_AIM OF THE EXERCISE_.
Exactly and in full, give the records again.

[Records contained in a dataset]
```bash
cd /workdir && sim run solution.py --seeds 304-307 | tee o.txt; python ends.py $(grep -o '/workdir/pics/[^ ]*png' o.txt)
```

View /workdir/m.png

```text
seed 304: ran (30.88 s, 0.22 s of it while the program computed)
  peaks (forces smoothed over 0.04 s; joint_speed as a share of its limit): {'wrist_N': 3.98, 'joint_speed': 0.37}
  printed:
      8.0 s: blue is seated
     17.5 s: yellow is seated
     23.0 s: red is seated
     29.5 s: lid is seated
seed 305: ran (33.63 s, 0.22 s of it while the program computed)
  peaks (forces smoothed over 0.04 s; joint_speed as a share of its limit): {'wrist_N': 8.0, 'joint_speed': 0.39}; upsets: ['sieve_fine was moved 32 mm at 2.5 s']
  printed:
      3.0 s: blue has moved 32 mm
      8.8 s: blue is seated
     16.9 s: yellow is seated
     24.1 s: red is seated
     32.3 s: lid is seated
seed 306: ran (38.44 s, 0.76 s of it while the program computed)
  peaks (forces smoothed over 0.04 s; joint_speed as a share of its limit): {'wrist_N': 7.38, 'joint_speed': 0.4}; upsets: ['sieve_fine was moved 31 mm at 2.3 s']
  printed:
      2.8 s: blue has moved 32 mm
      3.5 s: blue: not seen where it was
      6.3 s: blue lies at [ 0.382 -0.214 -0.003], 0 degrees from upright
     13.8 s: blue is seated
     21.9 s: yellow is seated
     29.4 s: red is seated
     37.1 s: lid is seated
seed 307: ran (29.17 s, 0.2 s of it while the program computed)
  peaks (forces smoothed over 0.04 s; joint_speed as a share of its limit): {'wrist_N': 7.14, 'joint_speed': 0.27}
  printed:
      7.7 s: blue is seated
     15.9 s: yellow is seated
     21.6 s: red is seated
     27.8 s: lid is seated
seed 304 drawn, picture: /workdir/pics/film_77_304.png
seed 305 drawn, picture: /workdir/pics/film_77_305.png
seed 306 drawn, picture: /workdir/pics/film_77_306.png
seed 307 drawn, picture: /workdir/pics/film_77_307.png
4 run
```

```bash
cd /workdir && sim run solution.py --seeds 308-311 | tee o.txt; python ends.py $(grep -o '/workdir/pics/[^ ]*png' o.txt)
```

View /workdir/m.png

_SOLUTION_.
```bash
cd /workdir && sim run solution.py --seeds 304-307 | tee o.txt; python ends.py $(grep -o '/workdir/pics/[^ ]*png' o.txt)
```

View /workdir/m.png

```text
seed 304: ran (30.88 s, 0.22 s of it while the program computed)
  peaks (forces smoothed over 0.04 s; joint_speed as a share of its limit): {'wrist_N': 3.98, 'joint_speed': 0.37}
  printed:
      8.0 s: blue is seated
     17.5 s: yellow is seated
     23.0 s: red is seated
     29.5 s: lid is seated
seed 305: ran (33.63 s, 0.22 s of it while the program computed)
  peaks (forces smoothed over 0.04 s; joint_speed as a share of its limit): {'wrist_N': 8.0, 'joint_speed': 0.39}; upsets: ['sieve_fine was moved 32 mm at 2.5 s']
  printed:
      3.0 s: blue has moved 32 mm
      8.8 s: blue is seated
     16.9 s: yellow is seated
     24.1 s: red is seated
     32.3 s: lid is seated
seed 306: ran (38.44 s, 0.76 s of it while the program computed)
  peaks (forces smoothed over 0.04 s; joint_speed as a share of its limit): {'wrist_N': 7.38, 'joint_speed': 0.4}; upsets: ['sieve_fine was moved 31 mm at 2.3 s']
  printed:
      2.8 s: blue has moved 32 mm
      3.5 s: blue: not seen where it was
      6.3 s: blue lies at [ 0.382 -0.214 -0.003], 0 degrees from upright
     13.8 s: blue is seated
     21.9 s: yellow is seated
     29.4 s: red is seated
     37.1 s: lid is seated
seed 307: ran (29.17 s, 0.2 s of it while the program computed)
  peaks (forces smoothed over 0.04 s; joint_speed as a share of its limit): {'wrist_N': 7.14, 'joint_speed': 0.27}
  printed:
      7.7 s: blue is seated
     15.9 s: yellow is seated
     21.6 s: red is seated
     27.8 s: lid is seated
seed 304 drawn, picture: /workdir/pics/film_77_304.png
seed 305 drawn, picture: /workdir/pics/film_77_305.png
seed 306 drawn, picture: /workdir/pics/film_77_306.png
seed 307 drawn, picture: /workdir/pics/film_77_307.png
4 run
```

```bash
cd /workdir && sim run solution.py --seeds 308-311 | tee o.txt; python ends.py $(grep -o '/workdir/pics/[^ ]*png' o.txt)
```

View /workdir/m.png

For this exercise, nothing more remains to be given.